Restaurant Brands International Inc. agreed to buy Popeyes Louisiana Kitchen Inc. for about $1.8 billion, adding a fried-chicken chain to its lineup of burgers and doughnuts.
The cash offer of $79 a share represents a 19% premium to Popeyes' closing price on Friday. The transaction is expected to close by early April, the companies said.
The acquisition would be the first major deal for Restaurant Brands, which was formed in the 2014 merger of Burger King and Tim Hortons. The company's managers have long said they would consider taking over other brands, where they could boost profit by cutting costs and selling locations to franchisees. Restaurant Brands, backed by Brazilian private equity firm 3G Capital, also may look to expand the chain abroad.
"Restaurant Brands may be able to cut selling, general and administrative expenses in half in the next two years, and its private equity partners can boost international expansion as spicy flavors, chicken and rice tend to travel well," said Michael Halen, an analyst at Bloomberg Intelligence. "It fits right into the 3G playbook."
Restaurant Brands shares rose as much as 7.3% to $57.84 in New York. The stock already was up 13% this year through Friday. Popeyes surged as much as 19% to $78.85.
Popeyes, which has more than 2,600 restaurants in the U.S. and 25 other countries, has performed well lately, with the stock gaining for eight years in a row. Chief Executive Officer Cheryl Bachelder has improved relationships with franchisees, sped up service times and played up the brand's New Orleans heritage with foods such as Magnolia Blossom Chicken. The chain will continue to be independently managed in the U.S., Restaurants Brands said.
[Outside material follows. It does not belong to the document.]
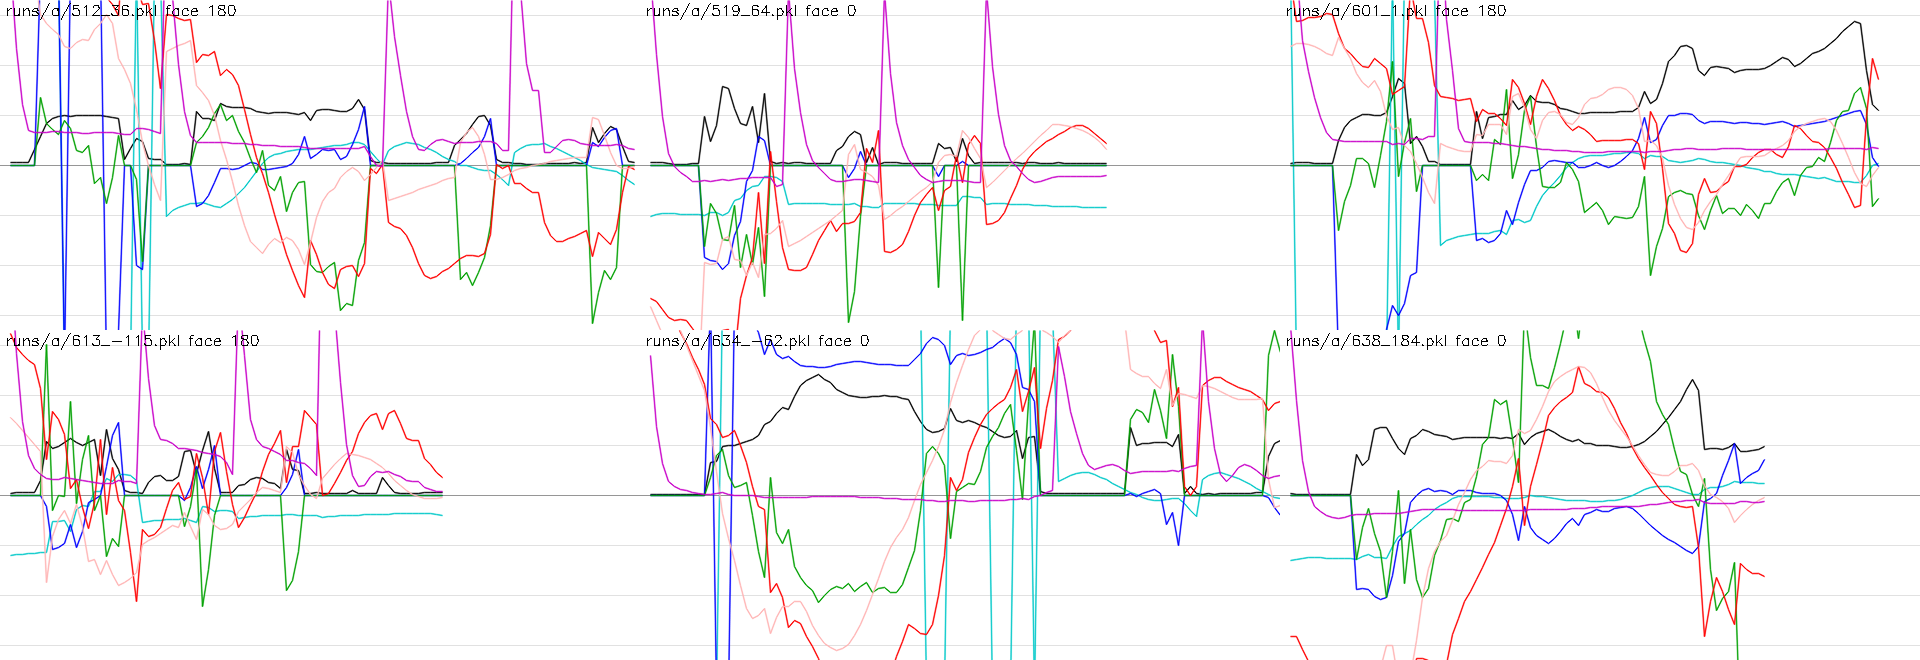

Popeyes has done "pretty well since they've rebranded," said Darren Tristano, president at industry researcher Technomic. "They've been very effective with advertising. They've also been pretty innovative."
The chain's same-store sales gained 1.8% in the third quarter as most U.S. restaurants endured a slump. The company will file its annual report on Wednesday.
"We get to add another iconic, incredible brand with this really rich Louisiana heritage," Restaurant Brands CEO Daniel Schwartz said in an interview. "We see it resonating with guests all around the world, and we see an opportunity to massively accelerate the growth."
There are no plans for layoffs now, and Popeyes will continue to be based in Atlanta, he said.
The transaction is being paid for with cash on hand and a financing commitment from JPMorgan Chase & Co. and Wells Fargo & Co. The company was advised by Paul, Weiss, Rifkind, Wharton & Garrison. Popeyes received financial advice from UBS AG and Genesis Capital and got legal counsel from King & Spalding.
For Restaurant Brands -- which counts Warren Buffett's Berkshire Hathaway Inc. and Bill Ackman's Pershing Square Capital Management among its investors -- the buying may not be over. The company may look to add another brand to its portfolio in the next 12 months, Mr. Tristano said.
"This acquisition would indicate they may not be done acquiring brands yet," he said. "Maybe they need a Mexican concept coming next."